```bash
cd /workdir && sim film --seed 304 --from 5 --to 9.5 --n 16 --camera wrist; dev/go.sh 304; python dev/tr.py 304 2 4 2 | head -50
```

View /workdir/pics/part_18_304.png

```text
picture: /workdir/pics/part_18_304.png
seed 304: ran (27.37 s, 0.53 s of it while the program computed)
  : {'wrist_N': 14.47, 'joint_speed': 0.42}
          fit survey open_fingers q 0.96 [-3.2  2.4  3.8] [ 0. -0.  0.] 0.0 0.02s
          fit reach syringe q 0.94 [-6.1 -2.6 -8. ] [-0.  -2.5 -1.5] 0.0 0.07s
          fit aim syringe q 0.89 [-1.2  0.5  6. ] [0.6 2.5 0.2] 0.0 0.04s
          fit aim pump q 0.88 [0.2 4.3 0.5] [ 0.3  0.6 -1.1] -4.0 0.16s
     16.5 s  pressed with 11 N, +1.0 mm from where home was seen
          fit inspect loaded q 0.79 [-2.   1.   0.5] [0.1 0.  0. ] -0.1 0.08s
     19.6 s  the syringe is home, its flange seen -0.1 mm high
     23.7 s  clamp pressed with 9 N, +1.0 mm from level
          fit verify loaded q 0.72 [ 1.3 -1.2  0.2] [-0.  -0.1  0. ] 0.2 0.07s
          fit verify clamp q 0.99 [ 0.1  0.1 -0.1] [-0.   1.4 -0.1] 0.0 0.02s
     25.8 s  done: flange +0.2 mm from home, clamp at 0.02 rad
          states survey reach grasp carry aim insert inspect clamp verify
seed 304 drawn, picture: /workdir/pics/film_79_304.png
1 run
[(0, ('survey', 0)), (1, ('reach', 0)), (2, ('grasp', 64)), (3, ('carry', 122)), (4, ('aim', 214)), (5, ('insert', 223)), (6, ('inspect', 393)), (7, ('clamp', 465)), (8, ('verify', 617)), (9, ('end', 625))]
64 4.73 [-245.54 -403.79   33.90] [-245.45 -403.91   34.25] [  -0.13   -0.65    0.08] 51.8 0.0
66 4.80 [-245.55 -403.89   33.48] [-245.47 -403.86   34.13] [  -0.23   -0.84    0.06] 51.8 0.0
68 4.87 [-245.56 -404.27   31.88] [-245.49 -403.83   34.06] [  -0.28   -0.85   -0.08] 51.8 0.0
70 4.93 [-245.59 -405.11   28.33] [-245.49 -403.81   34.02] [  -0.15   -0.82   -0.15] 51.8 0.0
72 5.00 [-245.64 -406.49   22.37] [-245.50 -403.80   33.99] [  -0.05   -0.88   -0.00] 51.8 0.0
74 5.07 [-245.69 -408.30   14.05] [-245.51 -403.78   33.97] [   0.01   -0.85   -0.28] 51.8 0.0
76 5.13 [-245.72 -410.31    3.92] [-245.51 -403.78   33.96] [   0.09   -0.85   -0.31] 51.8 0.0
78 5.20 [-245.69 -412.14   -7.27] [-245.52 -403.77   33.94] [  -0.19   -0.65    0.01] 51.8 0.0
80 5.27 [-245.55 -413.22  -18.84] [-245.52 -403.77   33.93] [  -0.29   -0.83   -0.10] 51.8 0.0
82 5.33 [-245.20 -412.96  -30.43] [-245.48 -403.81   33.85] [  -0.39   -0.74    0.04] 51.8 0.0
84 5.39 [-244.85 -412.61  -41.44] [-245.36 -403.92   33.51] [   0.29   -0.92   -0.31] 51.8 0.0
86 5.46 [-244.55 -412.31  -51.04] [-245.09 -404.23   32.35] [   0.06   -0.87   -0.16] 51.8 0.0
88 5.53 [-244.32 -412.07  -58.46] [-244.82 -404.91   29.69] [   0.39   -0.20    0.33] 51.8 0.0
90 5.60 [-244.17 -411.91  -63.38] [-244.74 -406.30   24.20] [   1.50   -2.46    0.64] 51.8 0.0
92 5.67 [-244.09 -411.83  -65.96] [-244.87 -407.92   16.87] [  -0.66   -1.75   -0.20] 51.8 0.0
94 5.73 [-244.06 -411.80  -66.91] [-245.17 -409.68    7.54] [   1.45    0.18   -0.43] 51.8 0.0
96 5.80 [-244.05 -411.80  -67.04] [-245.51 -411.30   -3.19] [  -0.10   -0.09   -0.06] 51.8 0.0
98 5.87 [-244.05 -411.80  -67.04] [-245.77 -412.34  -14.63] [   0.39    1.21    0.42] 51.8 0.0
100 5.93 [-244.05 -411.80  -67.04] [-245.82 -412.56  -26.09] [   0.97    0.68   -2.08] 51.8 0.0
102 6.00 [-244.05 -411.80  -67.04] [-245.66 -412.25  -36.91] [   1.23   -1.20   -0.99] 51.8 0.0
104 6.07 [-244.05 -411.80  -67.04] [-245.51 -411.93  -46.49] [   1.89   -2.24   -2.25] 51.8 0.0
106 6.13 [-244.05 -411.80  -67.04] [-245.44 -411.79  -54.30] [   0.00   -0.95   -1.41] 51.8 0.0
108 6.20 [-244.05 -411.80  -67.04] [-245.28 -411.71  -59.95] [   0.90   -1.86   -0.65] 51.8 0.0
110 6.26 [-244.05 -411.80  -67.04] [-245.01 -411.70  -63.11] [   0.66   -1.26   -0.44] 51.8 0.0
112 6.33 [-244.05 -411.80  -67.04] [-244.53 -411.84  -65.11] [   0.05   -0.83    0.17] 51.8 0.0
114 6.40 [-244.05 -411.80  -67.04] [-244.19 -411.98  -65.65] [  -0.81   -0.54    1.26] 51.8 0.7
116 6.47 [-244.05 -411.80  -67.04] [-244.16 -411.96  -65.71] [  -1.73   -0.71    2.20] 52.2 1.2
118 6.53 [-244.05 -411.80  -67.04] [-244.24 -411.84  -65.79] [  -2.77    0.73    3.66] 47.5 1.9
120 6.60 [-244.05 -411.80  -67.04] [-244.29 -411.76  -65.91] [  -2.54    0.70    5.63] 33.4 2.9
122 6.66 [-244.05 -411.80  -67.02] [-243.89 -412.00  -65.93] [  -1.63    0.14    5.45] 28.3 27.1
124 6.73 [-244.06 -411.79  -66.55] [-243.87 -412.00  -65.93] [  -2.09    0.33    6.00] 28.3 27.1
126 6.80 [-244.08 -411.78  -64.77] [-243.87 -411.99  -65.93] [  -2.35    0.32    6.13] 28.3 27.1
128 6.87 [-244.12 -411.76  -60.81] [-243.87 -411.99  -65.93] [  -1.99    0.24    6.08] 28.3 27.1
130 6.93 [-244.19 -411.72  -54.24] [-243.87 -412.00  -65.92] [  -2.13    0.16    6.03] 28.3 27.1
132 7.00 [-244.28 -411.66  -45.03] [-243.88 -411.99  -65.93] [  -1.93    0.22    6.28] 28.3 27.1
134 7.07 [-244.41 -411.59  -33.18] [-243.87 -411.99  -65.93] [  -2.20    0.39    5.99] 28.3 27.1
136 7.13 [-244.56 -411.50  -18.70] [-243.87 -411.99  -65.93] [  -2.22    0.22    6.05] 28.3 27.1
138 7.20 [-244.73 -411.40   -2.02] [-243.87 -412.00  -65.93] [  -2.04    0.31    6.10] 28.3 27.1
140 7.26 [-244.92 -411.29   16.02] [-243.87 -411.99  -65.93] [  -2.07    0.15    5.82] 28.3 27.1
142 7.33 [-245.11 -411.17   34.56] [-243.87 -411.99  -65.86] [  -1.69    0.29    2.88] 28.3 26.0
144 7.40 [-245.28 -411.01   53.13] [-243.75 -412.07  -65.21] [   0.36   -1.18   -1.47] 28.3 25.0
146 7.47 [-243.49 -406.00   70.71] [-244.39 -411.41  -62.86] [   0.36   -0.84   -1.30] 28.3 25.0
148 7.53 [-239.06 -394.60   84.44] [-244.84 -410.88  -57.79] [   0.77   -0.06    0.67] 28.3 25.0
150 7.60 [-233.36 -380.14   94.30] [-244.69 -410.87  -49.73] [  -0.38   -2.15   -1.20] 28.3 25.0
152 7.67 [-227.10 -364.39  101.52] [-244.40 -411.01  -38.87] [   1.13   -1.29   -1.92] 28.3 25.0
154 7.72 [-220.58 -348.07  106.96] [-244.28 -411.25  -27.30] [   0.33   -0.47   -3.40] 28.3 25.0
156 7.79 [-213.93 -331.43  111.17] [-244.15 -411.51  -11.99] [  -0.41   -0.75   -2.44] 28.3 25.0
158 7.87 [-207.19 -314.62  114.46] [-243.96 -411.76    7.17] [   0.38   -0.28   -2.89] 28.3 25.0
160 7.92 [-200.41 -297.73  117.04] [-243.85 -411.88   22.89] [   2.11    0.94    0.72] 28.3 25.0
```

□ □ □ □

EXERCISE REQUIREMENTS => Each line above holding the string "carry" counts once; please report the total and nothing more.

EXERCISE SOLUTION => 2